Smith is optimistic about Largo's prospects, even though the company has had some setbacks, including the need to refinance loan and equity agreements as the price of vanadium pentoxide dropped to record lows last year. He himself owns more than 3 million shares in the company and provided a $1-million bridge loan in January for ongoing working capital requirements. The loan was primarily "to keep [the company's raw material suppliers] at a certain level of happiness so we wouldn't have any problems" accessing feedstock while the company hammered out its refinancing agreements, he said. "If I didn't believe in the company, I wouldn't take a risk like that. The market read it [as] a desperate move because the company was desperately in need of cash. I viewed it more as my absolute confidence in this compan's success," Smith said.

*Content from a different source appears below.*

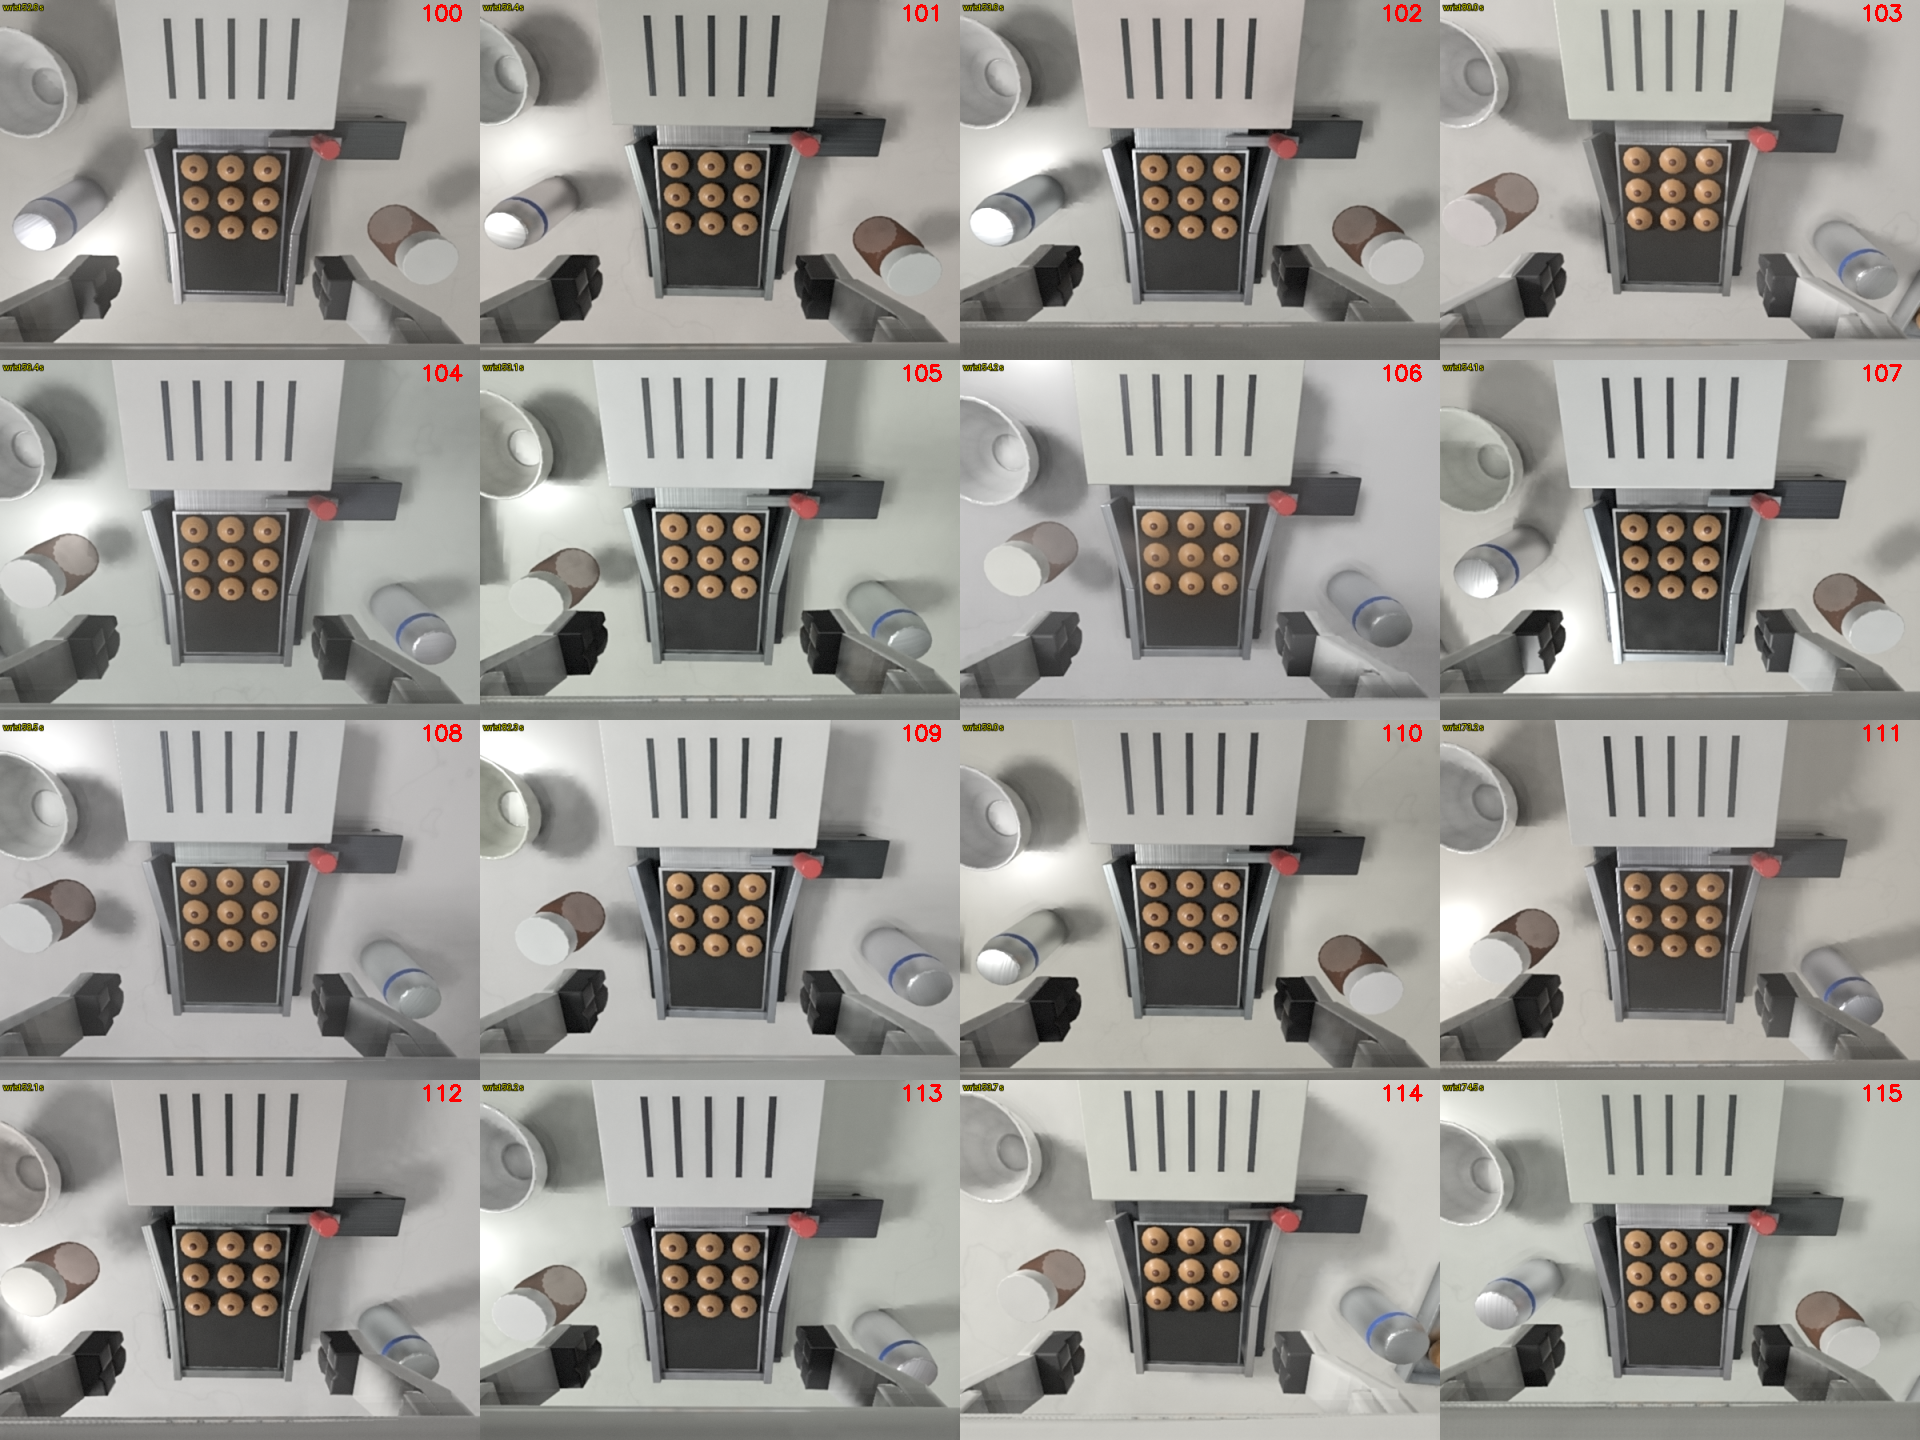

The Brazilian government is also rooting for the success of the company, he said, which is one of the reasons banks continue to discuss financing. The Brazilian Development Bank is one of the company's creditors. "We've gained for all practical purposes two years of runway where we will have no interest or physical payments on any of our debt, and that really relieves the tension in terms of this cash flow generation issue with the low prices," he said. While Smith was proud of the company's performance over the past year, he could not give specifics about total production just yet, estimating the figure to be at or around nameplate capacity. He did, however, acknowledge that in November and December, the Maracs Menchen facility had to be shut down for technical upgrades, and that an uncharacteristically wet January further hampered production. "We're back up and running now, so we're hoping February is better," he said.